Le marché est encore très vaste, mais demeure incertain. Bien que de nombreuses personnes investissent dans ce domaine, la majorité d’entre elles utilisent des méthodes semi-traditionnelles, ce qui entraîne une faible production. Les insectes consomment des déchets organiques qui varient en fonction des saisons. Ce sont ces déchets qui, une fois ingérés, se transforment en nutriments pour les larves. Ainsi, si la valeur nutritionnelle des déchets est faible, les nutriments des larves le seront également.

Les fabricants d’aliments pour animaux (provenderies) hésitent à acheter de la farine d’insectes en raison de cette variabilité. En effet, peu de producteurs sont capables de fournir de la farine d’insectes en grande quantité et de manière constante. Lorsque la qualité nutritionnelle de la matière première est insuffisante, cela affecte non seulement le produit fini (comme les croquettes ou les provendes), mais aussi la croissance des animaux qui les consomment.
A quelles difficultés la filière est-elle confrontée ?
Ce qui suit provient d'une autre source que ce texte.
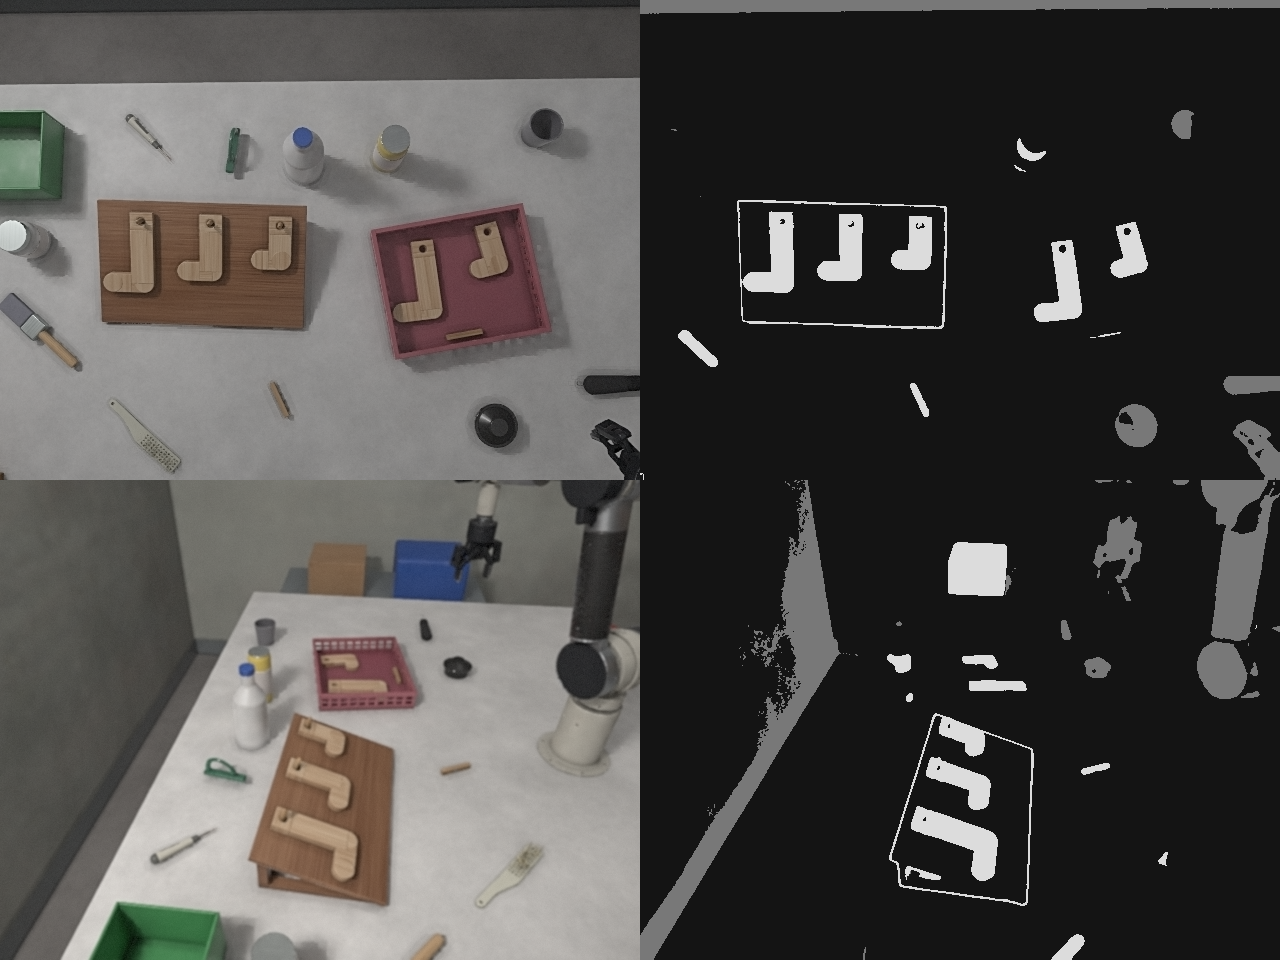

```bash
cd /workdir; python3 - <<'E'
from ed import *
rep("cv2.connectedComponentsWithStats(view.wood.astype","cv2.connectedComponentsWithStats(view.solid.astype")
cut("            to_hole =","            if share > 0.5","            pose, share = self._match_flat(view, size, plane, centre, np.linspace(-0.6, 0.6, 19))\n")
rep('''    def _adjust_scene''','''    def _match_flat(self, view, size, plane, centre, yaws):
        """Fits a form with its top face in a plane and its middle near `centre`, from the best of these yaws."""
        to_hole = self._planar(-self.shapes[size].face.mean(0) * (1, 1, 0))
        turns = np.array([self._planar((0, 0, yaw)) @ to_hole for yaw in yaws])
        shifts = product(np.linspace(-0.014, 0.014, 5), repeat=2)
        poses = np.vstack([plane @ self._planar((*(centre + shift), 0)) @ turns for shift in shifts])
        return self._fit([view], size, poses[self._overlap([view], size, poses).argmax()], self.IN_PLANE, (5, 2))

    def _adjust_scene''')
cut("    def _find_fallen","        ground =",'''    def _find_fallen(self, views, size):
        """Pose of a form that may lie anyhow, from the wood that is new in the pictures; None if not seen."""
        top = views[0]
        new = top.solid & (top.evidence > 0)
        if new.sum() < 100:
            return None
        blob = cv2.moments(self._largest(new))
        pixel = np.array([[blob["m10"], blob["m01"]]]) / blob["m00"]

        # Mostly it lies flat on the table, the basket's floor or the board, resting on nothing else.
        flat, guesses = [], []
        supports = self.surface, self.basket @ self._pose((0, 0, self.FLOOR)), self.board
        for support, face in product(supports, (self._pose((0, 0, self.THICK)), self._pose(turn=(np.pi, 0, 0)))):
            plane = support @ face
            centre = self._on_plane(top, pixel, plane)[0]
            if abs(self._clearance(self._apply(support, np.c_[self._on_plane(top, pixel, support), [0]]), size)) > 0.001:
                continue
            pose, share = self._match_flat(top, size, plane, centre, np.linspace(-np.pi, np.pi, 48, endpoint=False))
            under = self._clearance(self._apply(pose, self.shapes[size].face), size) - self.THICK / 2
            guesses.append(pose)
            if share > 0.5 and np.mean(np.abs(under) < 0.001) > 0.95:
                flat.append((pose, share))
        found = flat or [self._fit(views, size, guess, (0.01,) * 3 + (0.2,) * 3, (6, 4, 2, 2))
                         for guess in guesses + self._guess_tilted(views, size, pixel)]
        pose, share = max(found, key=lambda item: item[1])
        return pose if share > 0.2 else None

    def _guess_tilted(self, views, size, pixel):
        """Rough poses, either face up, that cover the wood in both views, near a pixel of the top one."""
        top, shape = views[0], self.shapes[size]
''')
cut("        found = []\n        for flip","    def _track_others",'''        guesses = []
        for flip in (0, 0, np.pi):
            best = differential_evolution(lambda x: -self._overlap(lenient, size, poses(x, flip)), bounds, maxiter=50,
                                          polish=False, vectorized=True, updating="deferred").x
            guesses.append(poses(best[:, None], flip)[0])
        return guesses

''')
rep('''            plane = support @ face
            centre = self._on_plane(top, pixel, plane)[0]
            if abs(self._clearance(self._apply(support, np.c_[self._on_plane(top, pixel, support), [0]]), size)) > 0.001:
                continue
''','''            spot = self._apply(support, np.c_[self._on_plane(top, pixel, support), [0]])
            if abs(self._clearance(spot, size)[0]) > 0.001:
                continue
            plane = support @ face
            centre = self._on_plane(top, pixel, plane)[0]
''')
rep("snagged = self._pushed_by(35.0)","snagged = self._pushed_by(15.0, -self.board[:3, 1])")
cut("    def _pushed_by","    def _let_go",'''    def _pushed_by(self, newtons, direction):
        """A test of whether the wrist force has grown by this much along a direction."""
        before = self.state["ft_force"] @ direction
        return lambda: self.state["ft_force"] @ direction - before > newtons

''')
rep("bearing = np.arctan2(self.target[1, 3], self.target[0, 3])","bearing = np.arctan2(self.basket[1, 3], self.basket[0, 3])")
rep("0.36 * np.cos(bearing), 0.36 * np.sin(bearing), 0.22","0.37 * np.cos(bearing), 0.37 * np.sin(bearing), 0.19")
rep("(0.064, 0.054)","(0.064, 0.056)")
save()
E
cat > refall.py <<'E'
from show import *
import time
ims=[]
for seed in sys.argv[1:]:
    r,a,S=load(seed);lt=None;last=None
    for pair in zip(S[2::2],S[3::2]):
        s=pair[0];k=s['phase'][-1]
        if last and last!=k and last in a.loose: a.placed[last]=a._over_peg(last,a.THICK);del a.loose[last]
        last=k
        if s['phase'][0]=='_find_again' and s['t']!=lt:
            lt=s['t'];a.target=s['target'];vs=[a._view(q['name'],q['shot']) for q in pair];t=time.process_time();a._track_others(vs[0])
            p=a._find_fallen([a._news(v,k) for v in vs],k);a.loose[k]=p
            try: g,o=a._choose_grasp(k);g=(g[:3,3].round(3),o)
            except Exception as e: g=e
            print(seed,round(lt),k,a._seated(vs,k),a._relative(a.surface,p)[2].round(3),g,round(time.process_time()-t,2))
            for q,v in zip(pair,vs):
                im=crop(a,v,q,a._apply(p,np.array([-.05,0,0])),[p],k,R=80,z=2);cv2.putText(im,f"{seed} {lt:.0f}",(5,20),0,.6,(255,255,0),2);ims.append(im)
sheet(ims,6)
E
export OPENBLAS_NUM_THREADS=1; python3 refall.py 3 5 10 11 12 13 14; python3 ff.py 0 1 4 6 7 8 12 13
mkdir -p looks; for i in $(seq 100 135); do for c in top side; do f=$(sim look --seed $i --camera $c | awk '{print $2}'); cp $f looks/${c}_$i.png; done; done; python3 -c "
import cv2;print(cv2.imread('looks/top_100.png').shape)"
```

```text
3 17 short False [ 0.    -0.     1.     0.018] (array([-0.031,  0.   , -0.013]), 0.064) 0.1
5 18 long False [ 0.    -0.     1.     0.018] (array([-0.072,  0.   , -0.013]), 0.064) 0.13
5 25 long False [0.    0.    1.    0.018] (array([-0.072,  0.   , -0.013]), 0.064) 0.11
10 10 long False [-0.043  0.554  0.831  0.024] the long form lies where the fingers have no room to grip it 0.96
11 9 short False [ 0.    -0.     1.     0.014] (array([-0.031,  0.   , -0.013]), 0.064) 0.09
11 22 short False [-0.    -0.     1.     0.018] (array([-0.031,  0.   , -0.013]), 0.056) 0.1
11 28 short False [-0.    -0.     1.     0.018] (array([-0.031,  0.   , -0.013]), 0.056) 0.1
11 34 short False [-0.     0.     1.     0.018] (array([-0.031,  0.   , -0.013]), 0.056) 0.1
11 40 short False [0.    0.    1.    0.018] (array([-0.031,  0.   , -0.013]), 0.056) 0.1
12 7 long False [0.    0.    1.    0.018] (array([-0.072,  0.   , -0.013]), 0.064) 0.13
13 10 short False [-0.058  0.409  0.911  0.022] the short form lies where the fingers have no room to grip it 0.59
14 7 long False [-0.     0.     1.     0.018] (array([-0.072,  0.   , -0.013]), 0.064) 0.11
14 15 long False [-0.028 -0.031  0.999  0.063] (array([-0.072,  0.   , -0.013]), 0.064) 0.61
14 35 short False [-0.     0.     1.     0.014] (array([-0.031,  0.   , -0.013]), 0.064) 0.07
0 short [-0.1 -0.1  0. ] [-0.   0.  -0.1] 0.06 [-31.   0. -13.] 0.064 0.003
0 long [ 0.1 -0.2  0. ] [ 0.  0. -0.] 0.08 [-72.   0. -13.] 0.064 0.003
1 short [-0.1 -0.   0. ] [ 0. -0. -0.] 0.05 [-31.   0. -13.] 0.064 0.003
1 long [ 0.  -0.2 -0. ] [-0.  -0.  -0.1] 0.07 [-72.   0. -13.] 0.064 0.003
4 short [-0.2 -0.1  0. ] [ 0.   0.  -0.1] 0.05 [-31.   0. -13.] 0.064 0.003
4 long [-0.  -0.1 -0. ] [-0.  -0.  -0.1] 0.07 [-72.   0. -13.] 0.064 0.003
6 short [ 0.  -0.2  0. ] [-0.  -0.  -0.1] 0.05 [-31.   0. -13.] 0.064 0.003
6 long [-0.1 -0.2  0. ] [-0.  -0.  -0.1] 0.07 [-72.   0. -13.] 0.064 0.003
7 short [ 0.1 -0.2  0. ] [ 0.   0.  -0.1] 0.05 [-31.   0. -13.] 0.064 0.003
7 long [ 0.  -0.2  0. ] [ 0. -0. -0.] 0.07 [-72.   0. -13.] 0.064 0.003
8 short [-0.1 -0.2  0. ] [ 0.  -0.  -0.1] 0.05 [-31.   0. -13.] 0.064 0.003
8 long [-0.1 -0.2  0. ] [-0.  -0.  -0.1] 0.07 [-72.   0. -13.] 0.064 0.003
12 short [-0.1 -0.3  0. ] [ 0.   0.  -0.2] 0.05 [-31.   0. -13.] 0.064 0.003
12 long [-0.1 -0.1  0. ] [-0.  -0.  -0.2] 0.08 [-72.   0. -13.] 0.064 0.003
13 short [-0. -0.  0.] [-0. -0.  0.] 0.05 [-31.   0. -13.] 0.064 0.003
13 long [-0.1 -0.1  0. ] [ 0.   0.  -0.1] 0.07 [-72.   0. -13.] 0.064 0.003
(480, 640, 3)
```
Les gens commencent à découvrir la filière. Pour notre cas, nous utilisons la farine d’insectes pour la consommation animale, c’est une autre histoire pour la consommation humaine. Même si la farine d’insecte dispose de valeur nutritive très élevée et bénéfique pour l’Homme, elle est très coûteuse et peut devenir une fausse solution dans la recherche de source de protéine alternative, car cela nécessite le fait que les BSF consomment des légumes ou des viandes fraîches non endommagés. Il faudrait un immense travail social pour un changement de comportement allant dans ce sens, cependant, cela n’empêche que des curieux et des courageux en consomment régulièrement(…).

Sur le long terme, quel serait votre ambition ?

Notre ambition est de contribuer à hauteur de 10 % à la réduction des déchets à Antananarivo. Si nous parvenons déjà à gérer la situation à Andravoahangy, ce serait un grand pas en avant. Nous visons à devenir une entreprise capable de fournir des croquettes de qualité et en quantité pour le marché, à un prix abordable. BSFlyInsectsFarming est encore une jeune entreprise, mais nous sommes ambitieux et déterminés à aborder un problème qui touche à la fois l’environnement et l’agriculture. Nous exploitons le potentiel du BSF (Black Soldier Fly) pour transformer nos déchets organiques. En effet, le traitement des déchets par le BSF réduit les émissions de méthane, donc de gaz à effet de serre, et contribue de manière durable à la capture de ces émissions. Nous sommes également membres de la plateforme Gasy Insectes Comestibles, une initiative créée à Madagascar pour rassembler tous ceux qui travaillent ou souhaitent se lancer dans cette filière. En effet, les insectes ne se limitent pas au BSF : les sauterelles ou encore les criquets, parmi tant d’autres, font aussi partie des espèces exploitées.